JohanAnandtech - Wednesday, September 18, 2013 - link
There will be a follow-up, with more energy measurements, and this looks like a very interesting angle too. However, do know that the maximum Turbo does not happen a lot. In case of the 2697v2, we mostly saw 3 GHz, hardly anything more.mking21 - Wednesday, September 18, 2013 - link
Yes based on bin specs 3Ghz is what I would expect from 2697v2 if more than 6 or more cores are in use. 5 or more cores on 2687wv2 will run @ 3.6Ghz. While 2690v2 will run 3.3Ghz with 4 or more cores. So flat out the 12 core will be faster than 10 core will be faster than 8 core - but in reality hard to run these flat out with real-world tasks, so usually faster clock wins. Look forward to u sharing some comparative benchmarks.psyq321 - Thursday, September 19, 2013 - link
3 GHz is the maximum all-core turbo for 2697 v2.You are probably seeing 3 GHz because several cores are in use and 100% utilized.
JohanAnandtech - Friday, September 20, 2013 - link
With one thread, the CPU ran at 3.4 GHz but only for very brief periods (almost unnoticeable).polyzp - Saturday, September 21, 2013 - link
AMD's Kaveri IGPU absolutley destroys intel iris 5200! Look at the first benchmarks ever leaked! +500% :OAMDFX .blogspot.com
Jajo - Tuesday, October 1, 2013 - link
E5-2697v2 vs. E5-2690 +30% performance @ +50% cores? I am a bit disappointed. Don't get me wrong, I am aware of the 200 Mhz difference and the overall performance per watt ratio is great but I noticed something similar with the last generation (X5690 vs. E5-2690).There are still some single threaded applications out there and yes, there is a turbo. But it won't be aggressive on an averagely loaded ESXi server which might host VMs with single threaded applications.
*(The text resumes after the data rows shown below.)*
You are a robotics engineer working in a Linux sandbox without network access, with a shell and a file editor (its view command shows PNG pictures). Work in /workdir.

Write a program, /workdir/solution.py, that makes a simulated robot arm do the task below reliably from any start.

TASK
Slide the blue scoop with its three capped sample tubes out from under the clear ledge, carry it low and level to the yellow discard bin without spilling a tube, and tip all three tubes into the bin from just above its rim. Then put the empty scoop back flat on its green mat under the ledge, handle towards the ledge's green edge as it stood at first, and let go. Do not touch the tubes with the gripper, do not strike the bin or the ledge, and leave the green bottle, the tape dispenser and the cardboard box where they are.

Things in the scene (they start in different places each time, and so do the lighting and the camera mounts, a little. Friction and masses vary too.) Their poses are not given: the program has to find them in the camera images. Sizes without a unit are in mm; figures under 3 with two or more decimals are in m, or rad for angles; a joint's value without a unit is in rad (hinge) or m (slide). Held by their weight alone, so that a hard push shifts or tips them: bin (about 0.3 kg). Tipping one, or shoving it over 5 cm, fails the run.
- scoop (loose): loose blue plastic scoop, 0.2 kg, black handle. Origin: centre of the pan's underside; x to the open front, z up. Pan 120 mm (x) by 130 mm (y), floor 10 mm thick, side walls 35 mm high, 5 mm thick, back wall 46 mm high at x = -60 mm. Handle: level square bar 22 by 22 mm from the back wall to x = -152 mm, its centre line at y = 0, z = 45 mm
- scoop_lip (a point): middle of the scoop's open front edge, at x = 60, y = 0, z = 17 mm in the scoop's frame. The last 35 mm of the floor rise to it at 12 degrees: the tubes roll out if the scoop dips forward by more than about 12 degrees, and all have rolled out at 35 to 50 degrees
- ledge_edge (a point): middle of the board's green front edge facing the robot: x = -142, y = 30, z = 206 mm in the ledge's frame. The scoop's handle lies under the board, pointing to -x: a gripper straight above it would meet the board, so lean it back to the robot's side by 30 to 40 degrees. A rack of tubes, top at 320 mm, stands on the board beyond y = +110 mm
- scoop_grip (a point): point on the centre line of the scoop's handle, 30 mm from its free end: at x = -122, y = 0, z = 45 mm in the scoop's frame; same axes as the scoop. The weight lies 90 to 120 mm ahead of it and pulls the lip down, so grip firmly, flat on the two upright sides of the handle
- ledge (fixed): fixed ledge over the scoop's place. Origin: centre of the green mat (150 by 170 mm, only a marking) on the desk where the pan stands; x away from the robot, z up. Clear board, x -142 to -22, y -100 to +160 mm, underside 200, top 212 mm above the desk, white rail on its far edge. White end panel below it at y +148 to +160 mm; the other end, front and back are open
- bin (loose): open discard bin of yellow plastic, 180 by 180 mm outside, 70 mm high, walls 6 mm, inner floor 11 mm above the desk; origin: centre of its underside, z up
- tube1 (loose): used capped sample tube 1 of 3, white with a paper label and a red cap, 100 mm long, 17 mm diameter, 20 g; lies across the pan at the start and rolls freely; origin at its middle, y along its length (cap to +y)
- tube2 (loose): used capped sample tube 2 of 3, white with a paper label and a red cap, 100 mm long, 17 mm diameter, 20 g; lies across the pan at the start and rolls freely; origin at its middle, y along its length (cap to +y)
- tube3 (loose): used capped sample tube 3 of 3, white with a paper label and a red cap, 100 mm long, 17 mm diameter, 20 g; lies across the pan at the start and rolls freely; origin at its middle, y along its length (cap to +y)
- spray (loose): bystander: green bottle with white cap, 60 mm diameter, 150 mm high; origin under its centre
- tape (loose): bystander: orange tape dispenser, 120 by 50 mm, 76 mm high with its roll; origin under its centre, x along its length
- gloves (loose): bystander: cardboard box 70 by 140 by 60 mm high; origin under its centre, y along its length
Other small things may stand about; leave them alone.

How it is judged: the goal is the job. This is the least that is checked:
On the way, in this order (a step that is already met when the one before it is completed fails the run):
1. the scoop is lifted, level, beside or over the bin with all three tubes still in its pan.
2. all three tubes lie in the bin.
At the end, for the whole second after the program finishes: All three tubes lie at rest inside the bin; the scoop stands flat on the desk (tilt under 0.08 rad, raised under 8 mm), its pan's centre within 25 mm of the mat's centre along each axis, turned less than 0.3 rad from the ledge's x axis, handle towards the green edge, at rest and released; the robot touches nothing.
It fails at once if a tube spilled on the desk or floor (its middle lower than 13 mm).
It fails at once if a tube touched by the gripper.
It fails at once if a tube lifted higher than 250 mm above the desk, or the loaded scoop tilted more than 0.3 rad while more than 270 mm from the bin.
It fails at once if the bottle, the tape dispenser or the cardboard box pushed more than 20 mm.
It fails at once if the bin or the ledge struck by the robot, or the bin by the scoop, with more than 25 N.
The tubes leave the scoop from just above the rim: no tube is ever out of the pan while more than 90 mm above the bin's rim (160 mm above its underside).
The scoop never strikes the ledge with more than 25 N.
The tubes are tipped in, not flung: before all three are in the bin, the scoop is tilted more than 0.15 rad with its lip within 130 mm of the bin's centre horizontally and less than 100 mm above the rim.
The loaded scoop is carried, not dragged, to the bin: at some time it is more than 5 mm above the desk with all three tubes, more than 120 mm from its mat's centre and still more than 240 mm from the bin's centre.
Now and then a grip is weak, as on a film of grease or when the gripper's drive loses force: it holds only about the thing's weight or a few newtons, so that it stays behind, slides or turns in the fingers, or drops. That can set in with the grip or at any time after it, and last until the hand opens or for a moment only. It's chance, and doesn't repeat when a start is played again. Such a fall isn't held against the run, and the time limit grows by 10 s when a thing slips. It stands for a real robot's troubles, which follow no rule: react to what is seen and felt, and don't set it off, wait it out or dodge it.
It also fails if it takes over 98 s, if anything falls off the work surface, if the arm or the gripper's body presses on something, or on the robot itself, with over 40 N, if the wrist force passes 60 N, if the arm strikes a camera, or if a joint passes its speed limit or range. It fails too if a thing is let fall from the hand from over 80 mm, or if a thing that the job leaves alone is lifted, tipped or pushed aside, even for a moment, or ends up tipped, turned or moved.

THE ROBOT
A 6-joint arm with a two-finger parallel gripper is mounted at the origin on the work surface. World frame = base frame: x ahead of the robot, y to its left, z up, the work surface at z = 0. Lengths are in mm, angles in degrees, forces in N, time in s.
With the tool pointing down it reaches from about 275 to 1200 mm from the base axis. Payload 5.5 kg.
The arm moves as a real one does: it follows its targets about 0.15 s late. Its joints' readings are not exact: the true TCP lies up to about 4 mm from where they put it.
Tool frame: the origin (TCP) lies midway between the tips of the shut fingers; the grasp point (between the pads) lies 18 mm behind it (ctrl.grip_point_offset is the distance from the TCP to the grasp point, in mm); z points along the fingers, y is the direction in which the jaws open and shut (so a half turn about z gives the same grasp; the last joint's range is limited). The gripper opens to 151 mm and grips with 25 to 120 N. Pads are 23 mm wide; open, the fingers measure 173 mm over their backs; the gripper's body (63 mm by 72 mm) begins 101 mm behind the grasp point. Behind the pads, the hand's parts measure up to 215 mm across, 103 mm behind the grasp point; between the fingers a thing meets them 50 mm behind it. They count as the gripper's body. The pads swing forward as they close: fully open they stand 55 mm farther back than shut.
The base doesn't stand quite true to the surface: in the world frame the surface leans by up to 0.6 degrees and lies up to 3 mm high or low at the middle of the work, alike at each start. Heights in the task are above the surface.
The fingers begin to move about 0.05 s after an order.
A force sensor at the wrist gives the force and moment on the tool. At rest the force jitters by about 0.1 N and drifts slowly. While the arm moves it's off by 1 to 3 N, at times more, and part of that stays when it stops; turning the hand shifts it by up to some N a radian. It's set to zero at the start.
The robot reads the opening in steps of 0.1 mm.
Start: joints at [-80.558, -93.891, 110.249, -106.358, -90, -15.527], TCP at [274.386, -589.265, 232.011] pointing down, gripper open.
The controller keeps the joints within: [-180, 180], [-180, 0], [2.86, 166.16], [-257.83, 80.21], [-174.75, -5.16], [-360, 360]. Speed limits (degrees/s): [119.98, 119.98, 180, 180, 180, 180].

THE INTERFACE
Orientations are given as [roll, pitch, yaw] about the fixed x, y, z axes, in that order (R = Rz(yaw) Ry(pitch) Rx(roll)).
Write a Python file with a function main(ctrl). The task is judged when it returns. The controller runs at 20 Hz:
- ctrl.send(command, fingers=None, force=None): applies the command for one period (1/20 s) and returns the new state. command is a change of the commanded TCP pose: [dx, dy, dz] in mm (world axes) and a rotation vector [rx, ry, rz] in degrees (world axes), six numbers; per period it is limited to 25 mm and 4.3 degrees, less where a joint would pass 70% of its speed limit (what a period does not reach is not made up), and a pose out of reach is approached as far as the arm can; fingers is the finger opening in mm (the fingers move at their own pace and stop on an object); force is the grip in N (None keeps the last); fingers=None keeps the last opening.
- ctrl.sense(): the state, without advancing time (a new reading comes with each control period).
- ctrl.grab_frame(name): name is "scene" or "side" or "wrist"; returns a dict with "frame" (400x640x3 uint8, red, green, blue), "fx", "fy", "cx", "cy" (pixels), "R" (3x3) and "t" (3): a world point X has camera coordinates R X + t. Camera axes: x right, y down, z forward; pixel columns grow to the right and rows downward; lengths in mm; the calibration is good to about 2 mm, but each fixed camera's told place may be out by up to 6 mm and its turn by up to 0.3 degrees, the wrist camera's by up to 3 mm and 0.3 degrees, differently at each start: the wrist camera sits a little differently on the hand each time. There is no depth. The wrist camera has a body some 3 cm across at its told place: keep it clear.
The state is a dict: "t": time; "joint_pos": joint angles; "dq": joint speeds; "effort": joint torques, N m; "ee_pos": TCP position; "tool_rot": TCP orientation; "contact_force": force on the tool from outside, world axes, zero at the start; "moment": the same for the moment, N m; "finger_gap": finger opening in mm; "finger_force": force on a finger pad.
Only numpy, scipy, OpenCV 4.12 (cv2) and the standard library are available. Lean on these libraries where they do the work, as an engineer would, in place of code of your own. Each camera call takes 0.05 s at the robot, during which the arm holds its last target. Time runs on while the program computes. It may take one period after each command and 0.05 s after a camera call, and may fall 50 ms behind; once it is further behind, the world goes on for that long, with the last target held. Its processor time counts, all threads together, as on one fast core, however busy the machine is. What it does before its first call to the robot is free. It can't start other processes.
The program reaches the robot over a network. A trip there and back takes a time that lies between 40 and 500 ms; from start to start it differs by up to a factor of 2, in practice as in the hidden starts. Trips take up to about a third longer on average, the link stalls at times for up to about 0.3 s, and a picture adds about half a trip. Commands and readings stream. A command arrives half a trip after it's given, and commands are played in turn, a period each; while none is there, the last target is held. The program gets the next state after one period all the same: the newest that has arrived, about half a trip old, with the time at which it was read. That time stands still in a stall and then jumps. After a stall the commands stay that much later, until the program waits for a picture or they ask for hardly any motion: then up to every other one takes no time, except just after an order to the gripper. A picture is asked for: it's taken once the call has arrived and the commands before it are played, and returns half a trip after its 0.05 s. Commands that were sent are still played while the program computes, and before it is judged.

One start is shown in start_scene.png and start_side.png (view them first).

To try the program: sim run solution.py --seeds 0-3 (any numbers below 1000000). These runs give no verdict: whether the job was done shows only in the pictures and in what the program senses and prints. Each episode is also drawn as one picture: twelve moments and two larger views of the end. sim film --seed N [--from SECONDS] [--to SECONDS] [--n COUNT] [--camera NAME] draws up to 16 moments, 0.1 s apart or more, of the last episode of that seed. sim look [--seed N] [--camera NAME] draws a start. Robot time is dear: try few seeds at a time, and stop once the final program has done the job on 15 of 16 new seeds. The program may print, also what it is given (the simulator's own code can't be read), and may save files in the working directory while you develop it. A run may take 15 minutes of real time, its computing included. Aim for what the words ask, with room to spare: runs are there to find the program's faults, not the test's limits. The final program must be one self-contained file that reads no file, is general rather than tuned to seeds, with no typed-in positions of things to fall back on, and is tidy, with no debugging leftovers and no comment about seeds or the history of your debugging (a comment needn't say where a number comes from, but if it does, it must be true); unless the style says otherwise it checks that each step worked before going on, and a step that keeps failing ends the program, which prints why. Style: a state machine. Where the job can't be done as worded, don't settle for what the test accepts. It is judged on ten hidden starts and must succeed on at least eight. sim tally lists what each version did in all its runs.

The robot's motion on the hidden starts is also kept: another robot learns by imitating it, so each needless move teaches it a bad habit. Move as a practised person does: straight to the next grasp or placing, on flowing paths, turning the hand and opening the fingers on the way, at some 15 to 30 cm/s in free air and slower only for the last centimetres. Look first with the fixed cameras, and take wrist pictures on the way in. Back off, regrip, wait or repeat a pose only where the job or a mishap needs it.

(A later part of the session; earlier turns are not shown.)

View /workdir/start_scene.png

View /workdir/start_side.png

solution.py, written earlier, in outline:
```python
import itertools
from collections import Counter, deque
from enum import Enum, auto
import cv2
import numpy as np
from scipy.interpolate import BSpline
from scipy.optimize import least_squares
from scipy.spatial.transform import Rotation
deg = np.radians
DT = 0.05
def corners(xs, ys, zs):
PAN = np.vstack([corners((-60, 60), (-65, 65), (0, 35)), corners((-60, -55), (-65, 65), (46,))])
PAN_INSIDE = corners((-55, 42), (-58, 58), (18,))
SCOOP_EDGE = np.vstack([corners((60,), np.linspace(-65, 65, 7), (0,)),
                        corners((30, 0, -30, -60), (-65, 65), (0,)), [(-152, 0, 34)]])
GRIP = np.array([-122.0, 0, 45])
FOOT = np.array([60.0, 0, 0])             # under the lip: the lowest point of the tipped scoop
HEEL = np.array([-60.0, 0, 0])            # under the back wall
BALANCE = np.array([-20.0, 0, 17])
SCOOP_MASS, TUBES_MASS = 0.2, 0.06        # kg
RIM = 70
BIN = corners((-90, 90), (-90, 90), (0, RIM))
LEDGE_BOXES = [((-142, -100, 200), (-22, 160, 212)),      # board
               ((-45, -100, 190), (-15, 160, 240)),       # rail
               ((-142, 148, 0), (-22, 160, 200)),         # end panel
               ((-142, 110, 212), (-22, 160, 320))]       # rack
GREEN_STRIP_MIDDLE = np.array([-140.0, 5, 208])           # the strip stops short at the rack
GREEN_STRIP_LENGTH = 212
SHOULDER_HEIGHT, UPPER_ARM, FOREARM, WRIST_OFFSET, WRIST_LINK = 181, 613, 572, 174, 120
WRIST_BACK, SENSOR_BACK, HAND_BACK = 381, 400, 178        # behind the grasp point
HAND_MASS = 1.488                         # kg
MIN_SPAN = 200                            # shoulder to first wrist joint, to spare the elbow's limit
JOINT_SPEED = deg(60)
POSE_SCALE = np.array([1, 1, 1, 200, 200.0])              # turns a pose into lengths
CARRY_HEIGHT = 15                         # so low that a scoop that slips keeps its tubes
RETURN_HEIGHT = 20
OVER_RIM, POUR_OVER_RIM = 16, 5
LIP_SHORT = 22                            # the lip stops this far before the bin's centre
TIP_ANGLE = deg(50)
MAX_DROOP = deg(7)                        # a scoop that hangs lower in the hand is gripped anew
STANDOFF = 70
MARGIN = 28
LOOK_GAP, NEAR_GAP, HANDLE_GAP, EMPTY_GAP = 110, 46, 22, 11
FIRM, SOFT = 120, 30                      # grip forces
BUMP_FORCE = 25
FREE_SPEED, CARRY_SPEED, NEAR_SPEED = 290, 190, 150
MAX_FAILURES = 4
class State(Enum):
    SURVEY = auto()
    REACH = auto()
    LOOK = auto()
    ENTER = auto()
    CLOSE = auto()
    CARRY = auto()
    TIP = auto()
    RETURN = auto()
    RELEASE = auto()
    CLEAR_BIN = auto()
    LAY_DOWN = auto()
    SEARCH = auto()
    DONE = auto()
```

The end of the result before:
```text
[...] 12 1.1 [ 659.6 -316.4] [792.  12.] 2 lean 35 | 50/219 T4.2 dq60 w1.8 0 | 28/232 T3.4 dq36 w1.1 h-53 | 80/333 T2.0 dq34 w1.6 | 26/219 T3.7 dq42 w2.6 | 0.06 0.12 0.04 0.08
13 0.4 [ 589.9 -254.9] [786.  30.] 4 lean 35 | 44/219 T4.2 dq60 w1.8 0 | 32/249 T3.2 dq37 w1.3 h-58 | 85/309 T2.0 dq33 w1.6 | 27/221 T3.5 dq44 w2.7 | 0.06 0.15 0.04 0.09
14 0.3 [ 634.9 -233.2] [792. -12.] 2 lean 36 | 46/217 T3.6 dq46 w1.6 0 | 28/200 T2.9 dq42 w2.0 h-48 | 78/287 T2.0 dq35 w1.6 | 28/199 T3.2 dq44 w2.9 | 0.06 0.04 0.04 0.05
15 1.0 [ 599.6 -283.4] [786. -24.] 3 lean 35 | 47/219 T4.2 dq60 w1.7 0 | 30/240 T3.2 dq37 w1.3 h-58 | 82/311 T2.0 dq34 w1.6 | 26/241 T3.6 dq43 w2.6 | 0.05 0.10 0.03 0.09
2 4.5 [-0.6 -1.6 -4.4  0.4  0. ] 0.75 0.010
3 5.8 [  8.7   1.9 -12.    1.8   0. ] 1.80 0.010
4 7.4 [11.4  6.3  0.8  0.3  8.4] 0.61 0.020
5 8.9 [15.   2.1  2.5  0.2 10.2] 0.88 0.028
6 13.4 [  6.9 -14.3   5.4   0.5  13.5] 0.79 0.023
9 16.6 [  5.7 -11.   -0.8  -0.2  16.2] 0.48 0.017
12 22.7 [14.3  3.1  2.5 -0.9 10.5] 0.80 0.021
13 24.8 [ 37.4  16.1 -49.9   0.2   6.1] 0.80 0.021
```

I somehow do not like this development, my guess is that the Hex- or Octacore CPUs with higher clocks are still a better choice for virtualization in such a scenario.
Just my 2 cents
Chrisrodinis - Wednesday, October 23, 2013 - link
Here is an easy to understand, hands on video explaining how to upgrade your server by installing an Intel E5 2600 V2 processor: http://www.youtube.com/watch?v=duzrULLtonMDileepB - Thursday, October 31, 2013 - link
I think 12 core diagram and description are incorrect! The mainstream die is indeed a 10 core die with 25 MB L3 that most skus are derived from. But the second die is actually a 15 core die with 37.5 MB. I am guessing (I know I am right :-))That they put half of the 10 core section with its QPIs and memory controllers, 5 cores and 12.5 MB L3 on top and connected the 2 sections using an internal QPI. From the outside it looks like a 15 core part, currently sold as a 12 core part only. A full 15 core sku would require too much power well above the 130W TDP that current platforms are designed for. They might sell the 15 core part to high end HPC customers like Cray! The 12 core sku should have roughly 50% higher die area than the 10 core die!